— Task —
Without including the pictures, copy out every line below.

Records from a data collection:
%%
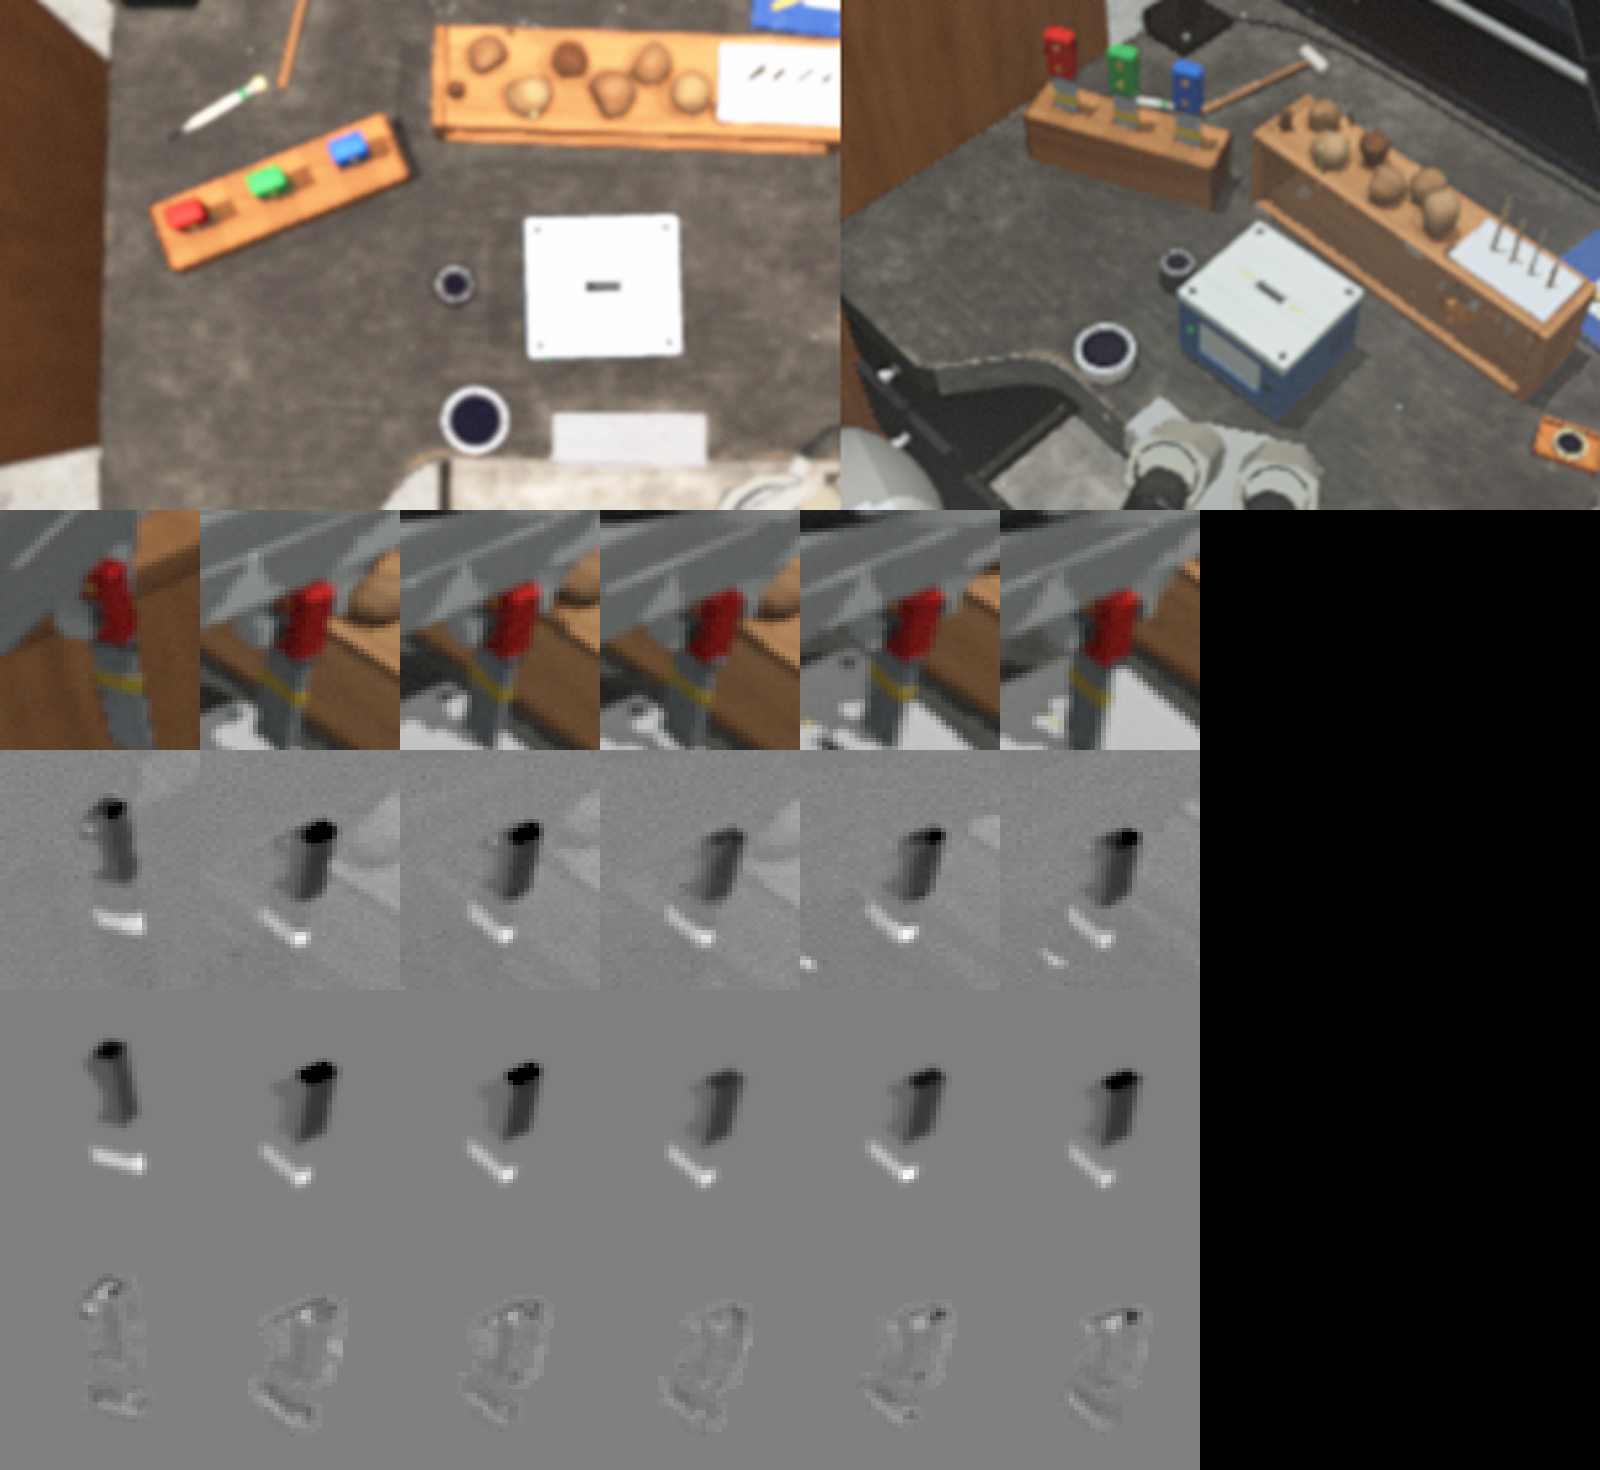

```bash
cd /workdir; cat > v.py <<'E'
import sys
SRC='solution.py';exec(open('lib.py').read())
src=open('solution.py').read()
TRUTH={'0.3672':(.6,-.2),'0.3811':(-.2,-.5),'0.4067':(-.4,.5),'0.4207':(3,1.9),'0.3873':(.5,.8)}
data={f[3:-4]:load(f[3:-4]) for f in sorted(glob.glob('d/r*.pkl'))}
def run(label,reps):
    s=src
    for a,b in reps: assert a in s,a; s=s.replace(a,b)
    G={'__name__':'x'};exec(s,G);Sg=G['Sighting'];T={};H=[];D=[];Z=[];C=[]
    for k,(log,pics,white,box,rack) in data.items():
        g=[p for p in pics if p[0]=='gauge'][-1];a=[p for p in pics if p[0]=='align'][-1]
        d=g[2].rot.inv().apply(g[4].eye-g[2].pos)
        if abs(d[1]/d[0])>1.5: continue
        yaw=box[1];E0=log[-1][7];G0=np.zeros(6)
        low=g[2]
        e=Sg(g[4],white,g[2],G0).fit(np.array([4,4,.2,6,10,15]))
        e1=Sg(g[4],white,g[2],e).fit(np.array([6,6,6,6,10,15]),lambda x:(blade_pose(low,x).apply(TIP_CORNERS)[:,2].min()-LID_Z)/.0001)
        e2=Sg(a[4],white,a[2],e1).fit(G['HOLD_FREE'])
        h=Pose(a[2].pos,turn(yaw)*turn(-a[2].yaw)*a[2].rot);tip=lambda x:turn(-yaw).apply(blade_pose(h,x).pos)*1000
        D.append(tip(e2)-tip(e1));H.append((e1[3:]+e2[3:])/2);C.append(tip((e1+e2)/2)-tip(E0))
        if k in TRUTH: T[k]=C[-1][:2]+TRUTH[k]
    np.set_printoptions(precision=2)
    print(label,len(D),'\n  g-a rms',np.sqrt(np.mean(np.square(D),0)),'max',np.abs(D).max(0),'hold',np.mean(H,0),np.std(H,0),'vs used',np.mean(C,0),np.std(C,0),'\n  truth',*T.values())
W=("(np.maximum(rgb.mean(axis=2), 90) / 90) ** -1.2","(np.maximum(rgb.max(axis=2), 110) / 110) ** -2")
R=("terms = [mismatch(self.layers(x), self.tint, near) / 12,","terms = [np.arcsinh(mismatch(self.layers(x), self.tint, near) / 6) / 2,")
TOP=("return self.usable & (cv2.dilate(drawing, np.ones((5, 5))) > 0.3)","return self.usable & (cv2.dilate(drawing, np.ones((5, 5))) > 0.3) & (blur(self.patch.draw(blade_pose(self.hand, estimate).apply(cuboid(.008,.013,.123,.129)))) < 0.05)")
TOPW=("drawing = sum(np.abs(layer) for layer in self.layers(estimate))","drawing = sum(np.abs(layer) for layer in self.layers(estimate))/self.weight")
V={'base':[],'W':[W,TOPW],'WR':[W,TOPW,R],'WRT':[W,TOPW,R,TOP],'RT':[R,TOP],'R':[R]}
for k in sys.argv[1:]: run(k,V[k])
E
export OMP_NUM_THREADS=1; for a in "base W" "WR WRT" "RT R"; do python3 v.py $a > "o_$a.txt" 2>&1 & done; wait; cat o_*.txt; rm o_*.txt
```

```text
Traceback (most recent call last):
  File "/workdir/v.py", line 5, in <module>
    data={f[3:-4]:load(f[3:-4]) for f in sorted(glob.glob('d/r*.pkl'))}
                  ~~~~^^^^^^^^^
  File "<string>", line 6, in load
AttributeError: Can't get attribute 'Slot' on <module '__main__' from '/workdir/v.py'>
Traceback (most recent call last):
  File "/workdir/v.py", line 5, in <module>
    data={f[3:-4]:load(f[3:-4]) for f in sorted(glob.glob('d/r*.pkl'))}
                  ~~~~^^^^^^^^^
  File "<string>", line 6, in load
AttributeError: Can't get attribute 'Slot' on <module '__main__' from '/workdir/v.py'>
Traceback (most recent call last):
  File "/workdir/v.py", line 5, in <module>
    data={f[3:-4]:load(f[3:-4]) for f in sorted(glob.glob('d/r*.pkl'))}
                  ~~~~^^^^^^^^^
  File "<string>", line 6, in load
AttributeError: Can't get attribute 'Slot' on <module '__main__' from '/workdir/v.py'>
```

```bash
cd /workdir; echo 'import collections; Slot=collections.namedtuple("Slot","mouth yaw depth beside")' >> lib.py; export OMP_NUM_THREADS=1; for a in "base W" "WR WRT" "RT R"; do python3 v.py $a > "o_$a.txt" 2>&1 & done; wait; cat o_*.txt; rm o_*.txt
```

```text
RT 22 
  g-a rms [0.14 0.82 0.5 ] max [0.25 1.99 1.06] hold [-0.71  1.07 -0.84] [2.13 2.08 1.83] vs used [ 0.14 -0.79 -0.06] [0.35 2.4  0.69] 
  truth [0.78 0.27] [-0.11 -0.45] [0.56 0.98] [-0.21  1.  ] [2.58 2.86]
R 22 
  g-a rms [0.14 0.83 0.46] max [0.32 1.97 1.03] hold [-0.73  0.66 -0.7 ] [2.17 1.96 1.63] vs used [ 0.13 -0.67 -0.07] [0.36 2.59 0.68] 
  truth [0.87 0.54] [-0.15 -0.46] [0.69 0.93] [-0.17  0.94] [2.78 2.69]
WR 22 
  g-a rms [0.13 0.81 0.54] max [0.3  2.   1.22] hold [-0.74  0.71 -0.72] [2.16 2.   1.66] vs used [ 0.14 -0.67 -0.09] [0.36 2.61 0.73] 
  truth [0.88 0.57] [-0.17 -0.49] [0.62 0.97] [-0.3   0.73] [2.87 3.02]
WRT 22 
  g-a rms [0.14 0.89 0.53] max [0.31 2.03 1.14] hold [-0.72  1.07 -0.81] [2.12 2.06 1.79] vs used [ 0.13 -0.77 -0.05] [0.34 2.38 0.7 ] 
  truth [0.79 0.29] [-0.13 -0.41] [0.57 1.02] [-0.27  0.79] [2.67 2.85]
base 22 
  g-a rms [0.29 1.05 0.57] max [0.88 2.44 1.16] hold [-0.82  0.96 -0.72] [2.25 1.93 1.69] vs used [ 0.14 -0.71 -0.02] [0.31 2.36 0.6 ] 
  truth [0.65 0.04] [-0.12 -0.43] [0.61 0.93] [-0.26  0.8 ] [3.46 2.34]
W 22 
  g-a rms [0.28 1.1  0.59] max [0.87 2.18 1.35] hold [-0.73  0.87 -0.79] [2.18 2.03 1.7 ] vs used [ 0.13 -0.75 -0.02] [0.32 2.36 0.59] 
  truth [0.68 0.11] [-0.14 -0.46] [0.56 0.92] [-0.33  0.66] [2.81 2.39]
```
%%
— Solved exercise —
```bash
cd /workdir; cat > v.py <<'E'
import sys
SRC='solution.py';exec(open('lib.py').read())
src=open('solution.py').read()
TRUTH={'0.3672':(.6,-.2),'0.3811':(-.2,-.5),'0.4067':(-.4,.5),'0.4207':(3,1.9),'0.3873':(.5,.8)}
data={f[3:-4]:load(f[3:-4]) for f in sorted(glob.glob('d/r*.pkl'))}
def run(label,reps):
    s=src
    for a,b in reps: assert a in s,a; s=s.replace(a,b)
    G={'__name__':'x'};exec(s,G);Sg=G['Sighting'];T={};H=[];D=[];Z=[];C=[]
    for k,(log,pics,white,box,rack) in data.items():
        g=[p for p in pics if p[0]=='gauge'][-1];a=[p for p in pics if p[0]=='align'][-1]
        d=g[2].rot.inv().apply(g[4].eye-g[2].pos)
        if abs(d[1]/d[0])>1.5: continue
        yaw=box[1];E0=log[-1][7];G0=np.zeros(6)
        low=g[2]
        e=Sg(g[4],white,g[2],G0).fit(np.array([4,4,.2,6,10,15]))
        e1=Sg(g[4],white,g[2],e).fit(np.array([6,6,6,6,10,15]),lambda x:(blade_pose(low,x).apply(TIP_CORNERS)[:,2].min()-LID_Z)/.0001)
        e2=Sg(a[4],white,a[2],e1).fit(G['HOLD_FREE'])
        h=Pose(a[2].pos,turn(yaw)*turn(-a[2].yaw)*a[2].rot);tip=lambda x:turn(-yaw).apply(blade_pose(h,x).pos)*1000
        D.append(tip(e2)-tip(e1));H.append((e1[3:]+e2[3:])/2);C.append(tip((e1+e2)/2)-tip(E0))
        if k in TRUTH: T[k]=C[-1][:2]+TRUTH[k]
    np.set_printoptions(precision=2)
    print(label,len(D),'\n  g-a rms',np.sqrt(np.mean(np.square(D),0)),'max',np.abs(D).max(0),'hold',np.mean(H,0),np.std(H,0),'vs used',np.mean(C,0),np.std(C,0),'\n  truth',*T.values())
W=("(np.maximum(rgb.mean(axis=2), 90) / 90) ** -1.2","(np.maximum(rgb.max(axis=2), 110) / 110) ** -2")
R=("terms = [mismatch(self.layers(x), self.tint, near) / 12,","terms = [np.arcsinh(mismatch(self.layers(x), self.tint, near) / 6) / 2,")
TOP=("return self.usable & (cv2.dilate(drawing, np.ones((5, 5))) > 0.3)","return self.usable & (cv2.dilate(drawing, np.ones((5, 5))) > 0.3) & (blur(self.patch.draw(blade_pose(self.hand, estimate).apply(cuboid(.008,.013,.123,.129)))) < 0.05)")
TOPW=("drawing = sum(np.abs(layer) for layer in self.layers(estimate))","drawing = sum(np.abs(layer) for layer in self.layers(estimate))/self.weight")
V={'base':[],'W':[W,TOPW],'WR':[W,TOPW,R],'WRT':[W,TOPW,R,TOP],'RT':[R,TOP],'R':[R]}
for k in sys.argv[1:]: run(k,V[k])
E
export OMP_NUM_THREADS=1; for a in "base W" "WR WRT" "RT R"; do python3 v.py $a > "o_$a.txt" 2>&1 & done; wait; cat o_*.txt; rm o_*.txt
```

```text
Traceback (most recent call last):
  File "/workdir/v.py", line 5, in <module>
    data={f[3:-4]:load(f[3:-4]) for f in sorted(glob.glob('d/r*.pkl'))}
                  ~~~~^^^^^^^^^
  File "<string>", line 6, in load
AttributeError: Can't get attribute 'Slot' on <module '__main__' from '/workdir/v.py'>
Traceback (most recent call last):
  File "/workdir/v.py", line 5, in <module>
    data={f[3:-4]:load(f[3:-4]) for f in sorted(glob.glob('d/r*.pkl'))}
                  ~~~~^^^^^^^^^
  File "<string>", line 6, in load
AttributeError: Can't get attribute 'Slot' on <module '__main__' from '/workdir/v.py'>
Traceback (most recent call last):
  File "/workdir/v.py", line 5, in <module>
    data={f[3:-4]:load(f[3:-4]) for f in sorted(glob.glob('d/r*.pkl'))}
                  ~~~~^^^^^^^^^
  File "<string>", line 6, in load
AttributeError: Can't get attribute 'Slot' on <module '__main__' from '/workdir/v.py'>
```

```bash
cd /workdir; echo 'import collections; Slot=collections.namedtuple("Slot","mouth yaw depth beside")' >> lib.py; export OMP_NUM_THREADS=1; for a in "base W" "WR WRT" "RT R"; do python3 v.py $a > "o_$a.txt" 2>&1 & done; wait; cat o_*.txt; rm o_*.txt
```

```text
RT 22 
  g-a rms [0.14 0.82 0.5 ] max [0.25 1.99 1.06] hold [-0.71  1.07 -0.84] [2.13 2.08 1.83] vs used [ 0.14 -0.79 -0.06] [0.35 2.4  0.69] 
  truth [0.78 0.27] [-0.11 -0.45] [0.56 0.98] [-0.21  1.  ] [2.58 2.86]
R 22 
  g-a rms [0.14 0.83 0.46] max [0.32 1.97 1.03] hold [-0.73  0.66 -0.7 ] [2.17 1.96 1.63] vs used [ 0.13 -0.67 -0.07] [0.36 2.59 0.68] 
  truth [0.87 0.54] [-0.15 -0.46] [0.69 0.93] [-0.17  0.94] [2.78 2.69]
WR 22 
  g-a rms [0.13 0.81 0.54] max [0.3  2.   1.22] hold [-0.74  0.71 -0.72] [2.16 2.   1.66] vs used [ 0.14 -0.67 -0.09] [0.36 2.61 0.73] 
  truth [0.88 0.57] [-0.17 -0.49] [0.62 0.97] [-0.3   0.73] [2.87 3.02]
WRT 22 
  g-a rms [0.14 0.89 0.53] max [0.31 2.03 1.14] hold [-0.72  1.07 -0.81] [2.12 2.06 1.79] vs used [ 0.13 -0.77 -0.05] [0.34 2.38 0.7 ] 
  truth [0.79 0.29] [-0.13 -0.41] [0.57 1.02] [-0.27  0.79] [2.67 2.85]
base 22 
  g-a rms [0.29 1.05 0.57] max [0.88 2.44 1.16] hold [-0.82  0.96 -0.72] [2.25 1.93 1.69] vs used [ 0.14 -0.71 -0.02] [0.31 2.36 0.6 ] 
  truth [0.65 0.04] [-0.12 -0.43] [0.61 0.93] [-0.26  0.8 ] [3.46 2.34]
W 22 
  g-a rms [0.28 1.1  0.59] max [0.87 2.18 1.35] hold [-0.73  0.87 -0.79] [2.18 2.03 1.7 ] vs used [ 0.13 -0.75 -0.02] [0.32 2.36 0.59] 
  truth [0.68 0.11] [-0.14 -0.46] [0.56 0.92] [-0.33  0.66] [2.81 2.39]
```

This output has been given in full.